Un tribunal internacional para Putin
No es posible apaciguar al dictador ruso: Chechenia, Georgia, Crimea y ahora toda Ucrania. Que recoja lo que ha sembrado y que la comunidad internacional lo investigue personalmente por este crimen tan espantoso
La decisión del presidente Vladímir Putin de atacar Ucrania es la mayor amenaza a la que se enfrenta el orden internacional creado a partir de 1945 sobre la idea del Estado de derecho, el principio de autodeterminación para todos los pueblos y la prohibición de usar la fuerza. No es la primera vez que Rusia ha emprendido acciones militares en los territorios que quiere ocupar ahora: en septiembre de 1914 tomó la ciudad de Leópolis y obligó a decenas de miles de habitantes a huir hacia el oeste, entre ellos mi abuelo, que tenía 10 años. La Unión Soviética volvió a por otra tajada en septiembre de 1939, y de nuevo en el verano de 1944, y en esa ocasión se hizo con el control de la ciudad y lo conservó hasta que Ucrania obtuvo la independencia, en 1991.
Por consiguiente, el uso del poder militar ruso en estas zonas no es desconocido, aunque los acontecimientos de la semana pasada hayan causado conmoción entre los europeos que han vivido durante tres generaciones sin experimentar una agresión militar de semejante dimensión. La historia no desaparece sin más, y los recuerdos se reavivan con facilidad. Una de las cosas que son diferentes hoy es que existen normas para protegernos de este tipo de acciones, consagradas en la Carta de Naciones Unidas, lo más parecido que tenemos a una constitución internacional. Lo que Putin ha hecho añicos son los compromisos más importantes de la Carta. En su discurso televisado alegó una serie de motivos extravagantes para la invasión: una Gran Rusia, una falsa Ucrania, una Ucrania nazi, un genocidio que se está cometiendo contra la población de etnia rusa, etcétera. Son justificaciones que ya conocemos, similares a las que marcaron la estrategia nazi en 1938 en Múnich y las esperanzas de Slobodan Milosevic a propósito de una Gran Serbia.
Putin ha hecho su apuesta confiando en que Occidente pestañee. Después de los fracasos de las potencias occidentales, que incluyen una guerra ilegal y fallida en Irak y el reciente desmoronamiento de la voluntad política en Afganistán, además de la aceptación del dinero de los oligarcas y la dependencia del gas ruso, Putin espera que no tengan el valor necesario para hacerle frente. Quizá tenga razón, pero esa apuesta es un desafío muy grave, que no puede abordarse solo con sanciones y medidas financieras.

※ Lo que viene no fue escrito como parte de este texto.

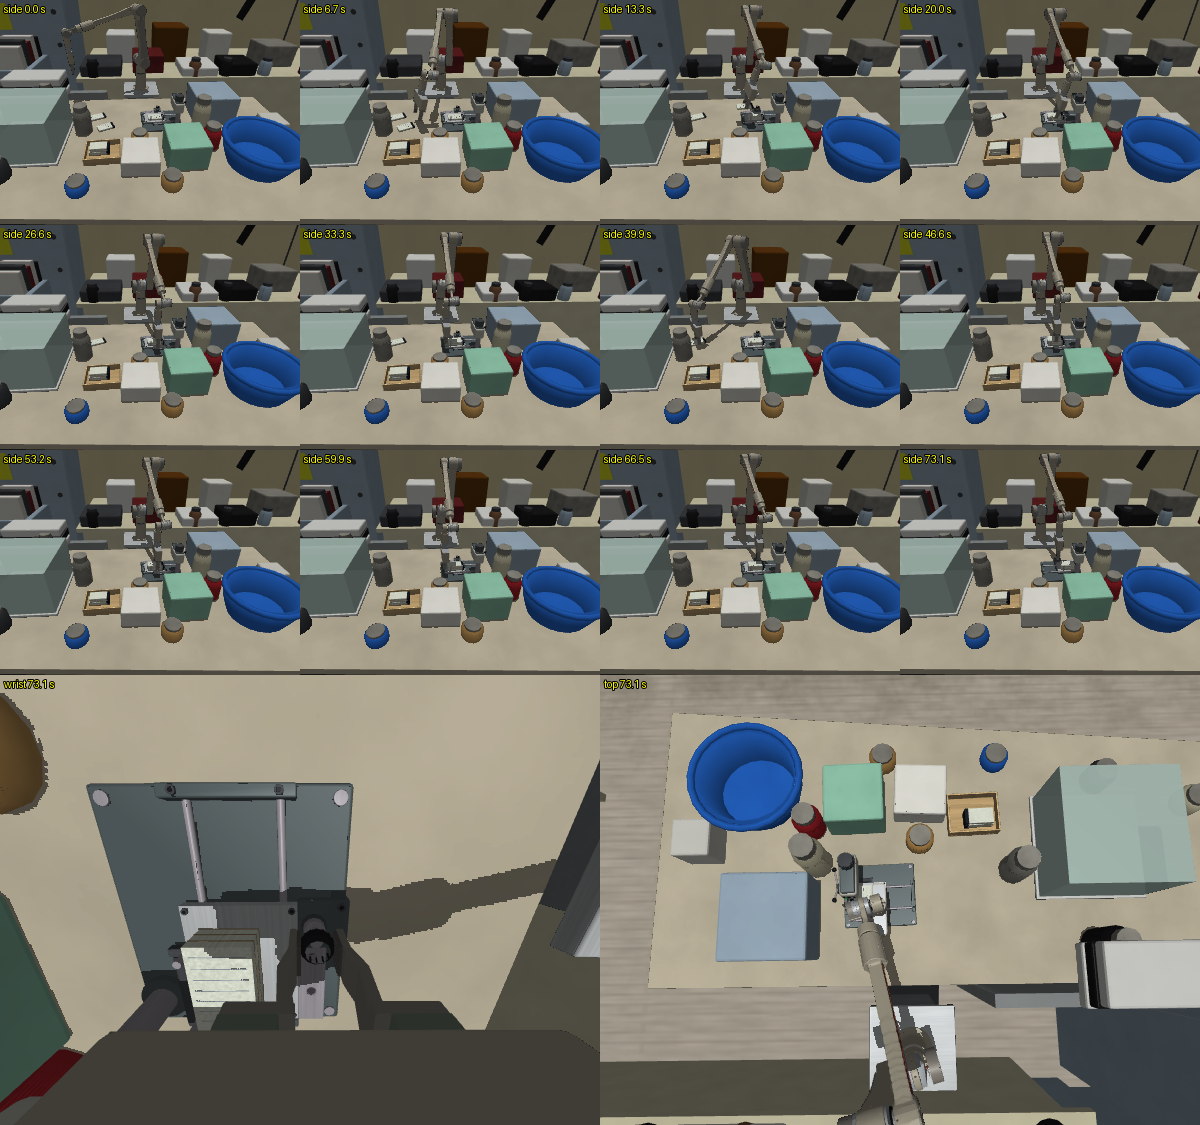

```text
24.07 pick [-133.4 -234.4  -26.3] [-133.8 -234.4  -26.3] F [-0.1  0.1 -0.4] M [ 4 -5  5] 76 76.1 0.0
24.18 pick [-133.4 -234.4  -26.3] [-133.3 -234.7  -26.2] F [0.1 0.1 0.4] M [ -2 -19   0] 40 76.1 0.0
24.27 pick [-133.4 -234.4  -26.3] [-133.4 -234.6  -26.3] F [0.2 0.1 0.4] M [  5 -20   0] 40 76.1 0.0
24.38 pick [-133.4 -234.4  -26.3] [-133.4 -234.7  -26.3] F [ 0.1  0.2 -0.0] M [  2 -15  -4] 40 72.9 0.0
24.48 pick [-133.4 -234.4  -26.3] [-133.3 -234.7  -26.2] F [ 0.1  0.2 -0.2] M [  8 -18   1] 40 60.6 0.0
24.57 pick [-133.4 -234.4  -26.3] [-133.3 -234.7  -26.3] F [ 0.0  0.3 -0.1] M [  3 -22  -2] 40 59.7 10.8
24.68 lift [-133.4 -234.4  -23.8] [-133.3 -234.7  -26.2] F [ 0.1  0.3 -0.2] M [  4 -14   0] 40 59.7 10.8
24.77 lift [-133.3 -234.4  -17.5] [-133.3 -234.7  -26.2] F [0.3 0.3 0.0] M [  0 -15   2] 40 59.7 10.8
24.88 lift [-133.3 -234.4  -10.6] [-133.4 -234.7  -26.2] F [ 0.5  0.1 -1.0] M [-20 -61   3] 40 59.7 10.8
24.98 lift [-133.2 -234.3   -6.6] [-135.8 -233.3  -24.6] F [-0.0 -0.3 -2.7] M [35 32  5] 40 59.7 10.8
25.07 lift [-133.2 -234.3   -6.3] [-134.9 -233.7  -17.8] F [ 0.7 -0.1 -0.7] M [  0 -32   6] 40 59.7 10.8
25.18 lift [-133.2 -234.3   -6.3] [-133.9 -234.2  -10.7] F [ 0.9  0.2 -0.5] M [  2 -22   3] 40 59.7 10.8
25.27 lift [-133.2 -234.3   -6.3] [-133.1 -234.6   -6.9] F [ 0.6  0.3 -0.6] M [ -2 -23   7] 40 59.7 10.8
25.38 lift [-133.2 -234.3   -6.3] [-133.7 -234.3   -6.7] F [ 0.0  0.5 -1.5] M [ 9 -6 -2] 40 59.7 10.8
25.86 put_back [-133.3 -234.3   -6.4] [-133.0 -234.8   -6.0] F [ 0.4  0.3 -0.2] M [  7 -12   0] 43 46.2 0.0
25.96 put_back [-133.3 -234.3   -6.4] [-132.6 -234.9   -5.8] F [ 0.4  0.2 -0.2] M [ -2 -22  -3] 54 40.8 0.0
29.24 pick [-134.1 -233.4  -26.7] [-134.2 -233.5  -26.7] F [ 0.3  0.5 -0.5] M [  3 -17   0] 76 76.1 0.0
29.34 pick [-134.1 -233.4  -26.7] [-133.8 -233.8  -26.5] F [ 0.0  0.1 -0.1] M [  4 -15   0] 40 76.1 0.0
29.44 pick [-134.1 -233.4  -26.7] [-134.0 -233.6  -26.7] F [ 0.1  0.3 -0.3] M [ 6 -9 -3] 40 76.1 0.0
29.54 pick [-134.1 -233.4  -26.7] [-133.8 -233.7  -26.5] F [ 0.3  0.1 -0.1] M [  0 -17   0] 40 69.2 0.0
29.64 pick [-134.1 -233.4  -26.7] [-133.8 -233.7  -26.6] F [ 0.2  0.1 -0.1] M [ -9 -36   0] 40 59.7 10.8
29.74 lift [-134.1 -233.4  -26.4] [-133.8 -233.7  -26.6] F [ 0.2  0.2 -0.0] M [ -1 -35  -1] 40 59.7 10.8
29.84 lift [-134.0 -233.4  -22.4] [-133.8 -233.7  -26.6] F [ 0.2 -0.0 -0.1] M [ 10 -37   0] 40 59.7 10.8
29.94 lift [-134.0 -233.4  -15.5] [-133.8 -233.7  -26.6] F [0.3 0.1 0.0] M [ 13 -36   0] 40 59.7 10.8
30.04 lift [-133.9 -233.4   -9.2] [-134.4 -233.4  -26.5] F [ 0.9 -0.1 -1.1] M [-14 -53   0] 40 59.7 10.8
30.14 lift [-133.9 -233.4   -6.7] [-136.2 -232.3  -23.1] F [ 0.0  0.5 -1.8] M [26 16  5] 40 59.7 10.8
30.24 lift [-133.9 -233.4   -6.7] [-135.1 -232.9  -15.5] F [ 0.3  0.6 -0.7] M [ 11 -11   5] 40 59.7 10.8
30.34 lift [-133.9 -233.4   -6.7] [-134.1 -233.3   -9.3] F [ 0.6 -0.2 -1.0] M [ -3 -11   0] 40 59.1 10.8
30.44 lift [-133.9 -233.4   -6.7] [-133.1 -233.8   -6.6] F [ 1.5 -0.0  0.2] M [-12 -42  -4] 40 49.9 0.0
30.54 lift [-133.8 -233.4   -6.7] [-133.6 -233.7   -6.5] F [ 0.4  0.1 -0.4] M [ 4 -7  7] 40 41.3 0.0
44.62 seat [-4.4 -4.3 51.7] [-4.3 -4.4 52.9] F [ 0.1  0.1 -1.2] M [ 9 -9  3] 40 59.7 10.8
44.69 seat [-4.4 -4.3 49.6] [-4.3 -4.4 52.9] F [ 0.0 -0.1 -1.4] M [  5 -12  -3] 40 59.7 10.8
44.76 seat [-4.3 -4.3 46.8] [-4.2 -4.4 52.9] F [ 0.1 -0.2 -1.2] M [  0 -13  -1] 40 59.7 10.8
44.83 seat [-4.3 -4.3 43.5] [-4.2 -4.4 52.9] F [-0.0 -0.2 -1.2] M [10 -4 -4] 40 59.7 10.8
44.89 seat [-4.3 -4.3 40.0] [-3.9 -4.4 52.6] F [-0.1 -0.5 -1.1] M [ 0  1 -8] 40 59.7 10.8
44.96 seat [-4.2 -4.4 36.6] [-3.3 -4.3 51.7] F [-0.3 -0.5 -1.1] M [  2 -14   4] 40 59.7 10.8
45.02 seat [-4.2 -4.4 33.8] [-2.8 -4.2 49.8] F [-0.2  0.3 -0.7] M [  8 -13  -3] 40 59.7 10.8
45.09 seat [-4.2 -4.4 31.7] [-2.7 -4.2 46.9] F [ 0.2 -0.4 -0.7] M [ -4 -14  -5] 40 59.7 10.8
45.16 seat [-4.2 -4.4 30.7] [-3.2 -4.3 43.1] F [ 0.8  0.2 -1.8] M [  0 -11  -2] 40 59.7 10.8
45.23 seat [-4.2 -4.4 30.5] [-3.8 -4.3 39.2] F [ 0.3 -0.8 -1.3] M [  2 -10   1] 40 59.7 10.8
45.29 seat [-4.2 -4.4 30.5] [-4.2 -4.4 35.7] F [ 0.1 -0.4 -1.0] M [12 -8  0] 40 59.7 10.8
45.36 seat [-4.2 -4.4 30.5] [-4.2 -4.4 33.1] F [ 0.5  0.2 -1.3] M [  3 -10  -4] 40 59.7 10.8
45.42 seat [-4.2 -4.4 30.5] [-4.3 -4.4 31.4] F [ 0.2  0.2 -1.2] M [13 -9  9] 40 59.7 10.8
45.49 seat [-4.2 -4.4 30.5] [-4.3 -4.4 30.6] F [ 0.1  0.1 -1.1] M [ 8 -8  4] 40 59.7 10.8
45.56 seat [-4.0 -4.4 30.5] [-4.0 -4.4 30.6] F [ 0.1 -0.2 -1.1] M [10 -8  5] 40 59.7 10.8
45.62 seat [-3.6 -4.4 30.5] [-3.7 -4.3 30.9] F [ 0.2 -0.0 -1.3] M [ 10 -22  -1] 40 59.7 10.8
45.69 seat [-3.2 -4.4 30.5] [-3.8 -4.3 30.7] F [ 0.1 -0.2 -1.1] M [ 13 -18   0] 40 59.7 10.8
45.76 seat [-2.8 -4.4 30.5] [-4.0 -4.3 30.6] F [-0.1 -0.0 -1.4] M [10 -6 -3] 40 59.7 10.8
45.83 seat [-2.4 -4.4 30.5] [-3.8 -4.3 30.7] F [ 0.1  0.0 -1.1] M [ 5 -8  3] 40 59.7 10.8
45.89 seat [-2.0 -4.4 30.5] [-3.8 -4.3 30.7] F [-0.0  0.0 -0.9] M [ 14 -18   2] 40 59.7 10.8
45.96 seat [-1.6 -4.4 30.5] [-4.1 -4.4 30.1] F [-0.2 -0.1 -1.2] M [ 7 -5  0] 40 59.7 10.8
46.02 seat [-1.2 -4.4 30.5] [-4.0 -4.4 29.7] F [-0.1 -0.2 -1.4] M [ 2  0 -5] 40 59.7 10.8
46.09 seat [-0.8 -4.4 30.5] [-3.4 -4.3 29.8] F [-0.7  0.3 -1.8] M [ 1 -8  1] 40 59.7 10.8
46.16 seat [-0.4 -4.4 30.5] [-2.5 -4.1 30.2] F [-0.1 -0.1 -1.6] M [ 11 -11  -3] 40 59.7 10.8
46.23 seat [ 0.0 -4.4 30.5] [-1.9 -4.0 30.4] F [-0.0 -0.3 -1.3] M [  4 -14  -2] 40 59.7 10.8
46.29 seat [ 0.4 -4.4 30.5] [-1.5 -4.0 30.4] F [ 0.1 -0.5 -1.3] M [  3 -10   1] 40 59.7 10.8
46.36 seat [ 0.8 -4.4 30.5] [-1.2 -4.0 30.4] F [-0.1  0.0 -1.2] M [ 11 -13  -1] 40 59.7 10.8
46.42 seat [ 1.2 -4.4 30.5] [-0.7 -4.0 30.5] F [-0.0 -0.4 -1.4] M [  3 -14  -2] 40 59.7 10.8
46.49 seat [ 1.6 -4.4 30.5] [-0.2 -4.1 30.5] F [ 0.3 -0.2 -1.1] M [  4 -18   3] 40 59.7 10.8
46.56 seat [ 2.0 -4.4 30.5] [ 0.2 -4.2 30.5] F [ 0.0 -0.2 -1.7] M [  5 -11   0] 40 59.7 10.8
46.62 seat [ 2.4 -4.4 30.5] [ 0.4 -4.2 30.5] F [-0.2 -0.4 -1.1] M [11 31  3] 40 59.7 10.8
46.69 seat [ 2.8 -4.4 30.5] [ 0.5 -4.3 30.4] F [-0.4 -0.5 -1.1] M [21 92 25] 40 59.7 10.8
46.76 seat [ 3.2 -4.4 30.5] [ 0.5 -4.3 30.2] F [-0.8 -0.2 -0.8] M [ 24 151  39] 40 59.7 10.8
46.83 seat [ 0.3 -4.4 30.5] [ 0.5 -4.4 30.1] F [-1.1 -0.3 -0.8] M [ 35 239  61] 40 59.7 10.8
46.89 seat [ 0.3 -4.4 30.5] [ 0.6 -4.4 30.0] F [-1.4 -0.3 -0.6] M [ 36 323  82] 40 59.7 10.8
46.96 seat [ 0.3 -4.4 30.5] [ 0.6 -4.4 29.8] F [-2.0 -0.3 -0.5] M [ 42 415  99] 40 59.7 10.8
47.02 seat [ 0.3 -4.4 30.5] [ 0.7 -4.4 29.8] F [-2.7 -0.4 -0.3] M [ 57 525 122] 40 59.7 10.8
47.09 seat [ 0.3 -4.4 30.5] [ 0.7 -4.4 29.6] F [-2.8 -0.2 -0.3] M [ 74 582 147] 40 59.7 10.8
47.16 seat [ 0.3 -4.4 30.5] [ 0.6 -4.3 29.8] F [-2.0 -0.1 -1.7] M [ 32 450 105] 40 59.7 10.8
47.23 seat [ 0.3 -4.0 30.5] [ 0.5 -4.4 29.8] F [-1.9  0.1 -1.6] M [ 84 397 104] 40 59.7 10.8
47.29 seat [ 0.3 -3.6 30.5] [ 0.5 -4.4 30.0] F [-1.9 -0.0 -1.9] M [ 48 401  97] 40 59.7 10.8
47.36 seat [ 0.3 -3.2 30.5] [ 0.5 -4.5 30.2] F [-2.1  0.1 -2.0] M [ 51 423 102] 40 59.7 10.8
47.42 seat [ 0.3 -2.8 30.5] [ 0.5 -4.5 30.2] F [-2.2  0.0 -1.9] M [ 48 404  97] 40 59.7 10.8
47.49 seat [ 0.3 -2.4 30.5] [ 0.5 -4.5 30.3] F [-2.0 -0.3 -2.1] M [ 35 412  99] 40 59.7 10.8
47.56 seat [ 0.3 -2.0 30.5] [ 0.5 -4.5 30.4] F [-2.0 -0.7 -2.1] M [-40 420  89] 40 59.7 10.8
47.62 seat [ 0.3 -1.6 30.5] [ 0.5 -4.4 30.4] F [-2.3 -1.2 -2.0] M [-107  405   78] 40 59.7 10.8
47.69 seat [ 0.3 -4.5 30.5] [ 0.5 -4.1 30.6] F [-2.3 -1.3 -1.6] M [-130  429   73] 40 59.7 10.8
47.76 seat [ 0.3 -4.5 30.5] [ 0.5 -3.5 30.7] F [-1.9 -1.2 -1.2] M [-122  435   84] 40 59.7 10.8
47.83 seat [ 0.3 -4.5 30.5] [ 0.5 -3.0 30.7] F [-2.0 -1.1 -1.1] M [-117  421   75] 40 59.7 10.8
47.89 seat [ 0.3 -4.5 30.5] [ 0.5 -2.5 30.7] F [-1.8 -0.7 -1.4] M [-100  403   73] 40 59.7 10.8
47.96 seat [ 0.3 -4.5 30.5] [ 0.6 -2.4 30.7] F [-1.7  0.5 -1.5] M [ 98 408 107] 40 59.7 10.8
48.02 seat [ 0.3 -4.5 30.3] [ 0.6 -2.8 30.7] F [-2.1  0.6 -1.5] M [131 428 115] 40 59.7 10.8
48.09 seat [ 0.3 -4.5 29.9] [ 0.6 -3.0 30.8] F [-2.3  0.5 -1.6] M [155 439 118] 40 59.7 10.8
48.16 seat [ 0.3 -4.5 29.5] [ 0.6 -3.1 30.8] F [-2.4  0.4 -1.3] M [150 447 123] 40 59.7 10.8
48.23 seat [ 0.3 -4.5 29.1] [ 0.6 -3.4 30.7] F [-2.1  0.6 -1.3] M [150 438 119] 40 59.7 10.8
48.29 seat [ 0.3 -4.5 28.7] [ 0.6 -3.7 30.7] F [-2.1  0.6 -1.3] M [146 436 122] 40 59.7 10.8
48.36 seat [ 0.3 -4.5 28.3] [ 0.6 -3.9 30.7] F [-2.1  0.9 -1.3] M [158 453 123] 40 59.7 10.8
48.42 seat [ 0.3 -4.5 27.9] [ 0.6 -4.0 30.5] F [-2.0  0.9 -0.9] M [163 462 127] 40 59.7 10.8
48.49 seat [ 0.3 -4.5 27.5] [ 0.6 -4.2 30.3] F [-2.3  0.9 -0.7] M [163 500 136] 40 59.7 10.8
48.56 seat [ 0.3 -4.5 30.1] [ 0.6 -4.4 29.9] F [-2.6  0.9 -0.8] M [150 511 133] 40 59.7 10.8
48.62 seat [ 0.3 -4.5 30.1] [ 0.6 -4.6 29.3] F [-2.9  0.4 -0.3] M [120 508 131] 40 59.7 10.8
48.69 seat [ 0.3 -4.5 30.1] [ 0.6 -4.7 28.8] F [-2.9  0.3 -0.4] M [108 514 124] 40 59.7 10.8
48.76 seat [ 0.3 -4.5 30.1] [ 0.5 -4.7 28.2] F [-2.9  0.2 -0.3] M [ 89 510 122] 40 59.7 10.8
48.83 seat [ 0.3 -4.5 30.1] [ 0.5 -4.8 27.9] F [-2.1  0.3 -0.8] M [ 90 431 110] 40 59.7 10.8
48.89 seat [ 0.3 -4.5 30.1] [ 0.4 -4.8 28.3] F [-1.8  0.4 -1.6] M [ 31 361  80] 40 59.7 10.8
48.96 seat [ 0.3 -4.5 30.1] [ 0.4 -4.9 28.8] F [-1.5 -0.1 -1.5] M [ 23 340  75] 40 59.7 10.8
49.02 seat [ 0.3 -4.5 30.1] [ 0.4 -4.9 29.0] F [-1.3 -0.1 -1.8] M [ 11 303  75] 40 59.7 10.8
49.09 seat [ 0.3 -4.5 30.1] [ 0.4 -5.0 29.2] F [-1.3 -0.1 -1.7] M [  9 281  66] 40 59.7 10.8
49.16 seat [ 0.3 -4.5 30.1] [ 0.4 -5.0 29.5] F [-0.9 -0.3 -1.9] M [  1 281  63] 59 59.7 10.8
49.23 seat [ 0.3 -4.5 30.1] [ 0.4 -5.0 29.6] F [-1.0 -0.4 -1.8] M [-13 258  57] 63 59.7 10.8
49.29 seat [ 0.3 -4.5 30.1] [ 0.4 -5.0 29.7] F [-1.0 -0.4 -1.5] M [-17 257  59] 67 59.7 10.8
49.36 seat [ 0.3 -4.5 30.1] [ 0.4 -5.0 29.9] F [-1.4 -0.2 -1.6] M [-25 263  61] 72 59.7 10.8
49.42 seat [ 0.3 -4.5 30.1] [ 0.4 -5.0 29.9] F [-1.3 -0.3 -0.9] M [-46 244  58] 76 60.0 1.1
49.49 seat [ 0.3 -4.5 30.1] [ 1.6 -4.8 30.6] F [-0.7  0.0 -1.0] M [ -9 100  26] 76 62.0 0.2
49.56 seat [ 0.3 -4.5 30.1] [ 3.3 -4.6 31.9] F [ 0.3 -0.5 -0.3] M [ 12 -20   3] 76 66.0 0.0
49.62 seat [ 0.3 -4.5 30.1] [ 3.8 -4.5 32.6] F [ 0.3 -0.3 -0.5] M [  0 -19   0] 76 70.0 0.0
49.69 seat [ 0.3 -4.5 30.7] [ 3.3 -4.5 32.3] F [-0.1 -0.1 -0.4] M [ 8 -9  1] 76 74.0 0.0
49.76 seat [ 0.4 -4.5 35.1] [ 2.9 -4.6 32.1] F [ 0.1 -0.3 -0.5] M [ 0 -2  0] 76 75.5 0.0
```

Se necesita mucho más, y cuanto antes. Ante una violación tan flagrante de las normas, es lícito emprender acciones conjuntas para proteger Ucrania y los derechos fundamentales de su población, con el suministro de material militar, medidas para impedir que Rusia utilice su aviación y, en última instancia, con soldados sobre el terreno para imponer zonas seguras, trazar límites e impedir que Rusia los atraviese.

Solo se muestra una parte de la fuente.